Но надо отдать должное, в Америке совсем другие механизмы карьерного роста. Попади я в такую ситуацию в другой стране, вряд ли у меня были бы шансы как-то вырасти. Но в США хорошо развита система поиска и взращивания кадров. Тебя не могут сразу взять на высокую позицию, несмотря на твой большой послужной лист, а сначала бросают в бой, посмотреть, что будет. То же самое произошло со мной. Через пару дней звонки стали удаваться мне все лучше. Неожиданным бонусом стал мой акцент. Меня спрашивали: «Откуда вы?» Я отвечал: «Из России. Если я прилетел сюда, преодолев океан и 15 тысяч километров ради этого дела, то как вы можете не пойти на выборы? Как?» На той стороне провода обычно воцарялось молчание, а потом человек отвечал: «Да, я пойду». Дело у меня пошло. Через неделю мне поручили руководить маленькой группой, а через четыре недели я уже руководил командой из сорока человек.

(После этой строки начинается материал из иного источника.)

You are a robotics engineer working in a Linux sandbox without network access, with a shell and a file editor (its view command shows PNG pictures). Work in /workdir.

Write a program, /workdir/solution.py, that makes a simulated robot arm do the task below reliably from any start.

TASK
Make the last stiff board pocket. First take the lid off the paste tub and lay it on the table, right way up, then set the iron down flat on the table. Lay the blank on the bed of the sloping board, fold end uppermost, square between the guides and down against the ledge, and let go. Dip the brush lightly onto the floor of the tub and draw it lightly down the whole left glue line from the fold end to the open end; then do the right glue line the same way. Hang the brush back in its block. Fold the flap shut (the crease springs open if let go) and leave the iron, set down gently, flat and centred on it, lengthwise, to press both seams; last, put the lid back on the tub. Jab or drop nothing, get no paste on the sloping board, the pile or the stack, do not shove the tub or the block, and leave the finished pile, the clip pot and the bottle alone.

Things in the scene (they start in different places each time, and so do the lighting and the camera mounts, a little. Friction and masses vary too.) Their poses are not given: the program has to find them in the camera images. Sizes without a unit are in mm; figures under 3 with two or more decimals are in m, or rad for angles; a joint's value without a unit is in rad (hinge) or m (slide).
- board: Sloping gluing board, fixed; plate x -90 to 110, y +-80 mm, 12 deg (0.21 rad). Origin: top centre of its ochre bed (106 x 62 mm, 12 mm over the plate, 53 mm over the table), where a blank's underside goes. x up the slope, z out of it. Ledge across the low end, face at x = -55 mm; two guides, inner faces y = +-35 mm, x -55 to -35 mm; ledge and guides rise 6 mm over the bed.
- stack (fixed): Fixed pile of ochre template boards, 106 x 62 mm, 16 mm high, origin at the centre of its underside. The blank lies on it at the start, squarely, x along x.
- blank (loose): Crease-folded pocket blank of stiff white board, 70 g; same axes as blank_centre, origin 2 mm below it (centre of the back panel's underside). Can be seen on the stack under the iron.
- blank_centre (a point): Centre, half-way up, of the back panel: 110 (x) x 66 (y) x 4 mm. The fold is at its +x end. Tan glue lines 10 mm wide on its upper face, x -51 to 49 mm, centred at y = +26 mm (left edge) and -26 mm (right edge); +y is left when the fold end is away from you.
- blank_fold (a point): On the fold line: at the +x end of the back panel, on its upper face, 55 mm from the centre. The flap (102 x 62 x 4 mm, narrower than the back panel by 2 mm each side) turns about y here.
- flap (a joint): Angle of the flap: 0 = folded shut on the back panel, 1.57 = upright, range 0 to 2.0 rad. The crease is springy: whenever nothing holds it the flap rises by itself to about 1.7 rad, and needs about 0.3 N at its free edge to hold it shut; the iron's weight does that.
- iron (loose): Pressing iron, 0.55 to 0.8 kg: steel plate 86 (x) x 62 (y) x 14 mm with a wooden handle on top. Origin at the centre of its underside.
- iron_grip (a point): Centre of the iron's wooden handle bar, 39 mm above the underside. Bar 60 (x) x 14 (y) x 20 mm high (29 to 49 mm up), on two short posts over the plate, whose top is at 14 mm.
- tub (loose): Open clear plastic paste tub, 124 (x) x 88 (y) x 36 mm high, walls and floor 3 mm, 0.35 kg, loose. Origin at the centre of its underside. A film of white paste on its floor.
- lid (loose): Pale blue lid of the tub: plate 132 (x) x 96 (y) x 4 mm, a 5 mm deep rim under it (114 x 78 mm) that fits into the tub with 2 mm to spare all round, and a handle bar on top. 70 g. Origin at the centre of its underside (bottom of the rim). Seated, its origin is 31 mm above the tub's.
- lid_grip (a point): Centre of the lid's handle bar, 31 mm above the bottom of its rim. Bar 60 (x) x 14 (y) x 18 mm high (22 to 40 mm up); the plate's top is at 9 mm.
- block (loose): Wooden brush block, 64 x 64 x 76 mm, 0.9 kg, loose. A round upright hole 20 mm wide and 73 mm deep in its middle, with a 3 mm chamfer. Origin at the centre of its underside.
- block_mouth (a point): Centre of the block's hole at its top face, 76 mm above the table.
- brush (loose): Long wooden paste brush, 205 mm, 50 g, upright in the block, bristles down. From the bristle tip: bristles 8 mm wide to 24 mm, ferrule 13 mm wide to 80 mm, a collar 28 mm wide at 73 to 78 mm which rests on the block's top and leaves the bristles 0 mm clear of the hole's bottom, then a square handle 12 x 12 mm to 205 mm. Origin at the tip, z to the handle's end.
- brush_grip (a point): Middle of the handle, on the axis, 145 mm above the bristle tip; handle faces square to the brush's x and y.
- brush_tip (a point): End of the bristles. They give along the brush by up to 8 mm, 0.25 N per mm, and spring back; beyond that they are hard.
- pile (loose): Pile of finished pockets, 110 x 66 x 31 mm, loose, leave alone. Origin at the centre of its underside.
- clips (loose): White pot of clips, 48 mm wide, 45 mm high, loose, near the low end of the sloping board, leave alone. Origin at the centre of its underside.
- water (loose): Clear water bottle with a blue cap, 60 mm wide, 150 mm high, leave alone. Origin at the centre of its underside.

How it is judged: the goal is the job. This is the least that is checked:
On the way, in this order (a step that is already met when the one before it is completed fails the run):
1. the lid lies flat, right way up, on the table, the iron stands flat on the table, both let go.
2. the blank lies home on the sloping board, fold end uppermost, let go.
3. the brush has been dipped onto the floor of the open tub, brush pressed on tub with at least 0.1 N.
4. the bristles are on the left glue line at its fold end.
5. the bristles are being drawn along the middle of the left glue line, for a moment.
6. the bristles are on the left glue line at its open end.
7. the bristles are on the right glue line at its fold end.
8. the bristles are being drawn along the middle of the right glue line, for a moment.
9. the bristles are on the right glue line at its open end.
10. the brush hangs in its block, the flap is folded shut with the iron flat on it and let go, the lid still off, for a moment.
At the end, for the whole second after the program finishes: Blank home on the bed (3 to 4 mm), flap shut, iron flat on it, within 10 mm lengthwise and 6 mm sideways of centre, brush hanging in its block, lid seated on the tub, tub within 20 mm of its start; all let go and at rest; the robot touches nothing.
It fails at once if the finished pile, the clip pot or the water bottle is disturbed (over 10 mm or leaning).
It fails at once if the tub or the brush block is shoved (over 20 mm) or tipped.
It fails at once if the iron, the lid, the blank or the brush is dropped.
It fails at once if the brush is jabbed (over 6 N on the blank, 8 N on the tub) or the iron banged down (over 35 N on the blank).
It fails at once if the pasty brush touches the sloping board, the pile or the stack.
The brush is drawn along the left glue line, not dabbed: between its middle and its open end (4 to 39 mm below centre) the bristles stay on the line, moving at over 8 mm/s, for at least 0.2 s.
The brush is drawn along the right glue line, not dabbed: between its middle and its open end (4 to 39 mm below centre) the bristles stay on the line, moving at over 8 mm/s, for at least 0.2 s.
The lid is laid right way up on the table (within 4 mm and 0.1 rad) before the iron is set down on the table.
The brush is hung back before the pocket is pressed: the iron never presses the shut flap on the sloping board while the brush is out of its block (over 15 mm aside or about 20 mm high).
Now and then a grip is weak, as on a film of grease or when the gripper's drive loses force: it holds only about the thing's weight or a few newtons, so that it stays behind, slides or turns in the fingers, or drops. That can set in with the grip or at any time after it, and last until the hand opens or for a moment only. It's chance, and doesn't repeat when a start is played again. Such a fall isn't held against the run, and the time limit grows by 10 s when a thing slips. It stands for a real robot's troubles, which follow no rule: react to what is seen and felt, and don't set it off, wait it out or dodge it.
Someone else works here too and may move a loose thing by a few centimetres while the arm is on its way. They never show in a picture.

– Стремительная карьера. А дальше?

– Вскоре меня перебросили начальником штаба в штат Висконсин. Там избиралась первая в истории Америки женщина-сенатор с нетрадиционной ориентацией и кампания мобилизации и рекрутинга проваливалась. В самом штате не хватало людей и денег, было тяжело найти волонтеров и организовать работу. Здесь пригодились мои навыки, приобретенные в берлинских стартапах. Нужно было найти офис, наладить инфраструктуру, взять людей на работу, за три-четыре недели выстроить работающий штаб и нагнать своего конкурента. Это был самый тяжелый и интересный опыт в моей жизни. Я вдруг получил в управление 1314 сотрудников и крупный город, который нужно было обойти по нескольку раз. И тут мне помогли инновационные решения, которые впервые применялись в кампании Обамы. У каждого, кто ходил по городу, был свой индивидуальный маршрут, основанный на исследованиях, базе данных и моделировании нашего электората. Мы знали, кто в доме номер 17, в подъезде номер 6, в квартирах 28 и 56 голосует за нашего кандидата, а кто сомневается или голосует против. Таким образом, мы точечно отсылали людей. В 2011 году под эту задачу был написан софт, и мы получали результаты опросов электората в реальном времени и сразу же корректировали работу в этом районе, определяя, что ставить на TV или радио.

– Вы были первые, кто это придумал?

– Это было впервые разработано командой Обамы специально для нашего штата. Висконсин знаменит афроамериканским избирателем, тем, который отчасти принес Обаме победу в 2008 году и который больше всего провис в 2012-м из-за разочарования его политикой. В штабе было всего несколько белых и 1300 афроамериканцев. Ты не представляешь, как я их тренировал. Помню, как я первый раз залезаю на стол, невероятно волнуюсь, у меня дрожат руки, ведь я никогда не разговаривал перед таким количеством людей. Да и что сказать? Что мы лучшие и что важно поддержать президента? Они и так вроде это знают. И кто я для них?

Я встал и начал: «Здравствуйте, меня зовут Виталий, я из России». Наступила тишина.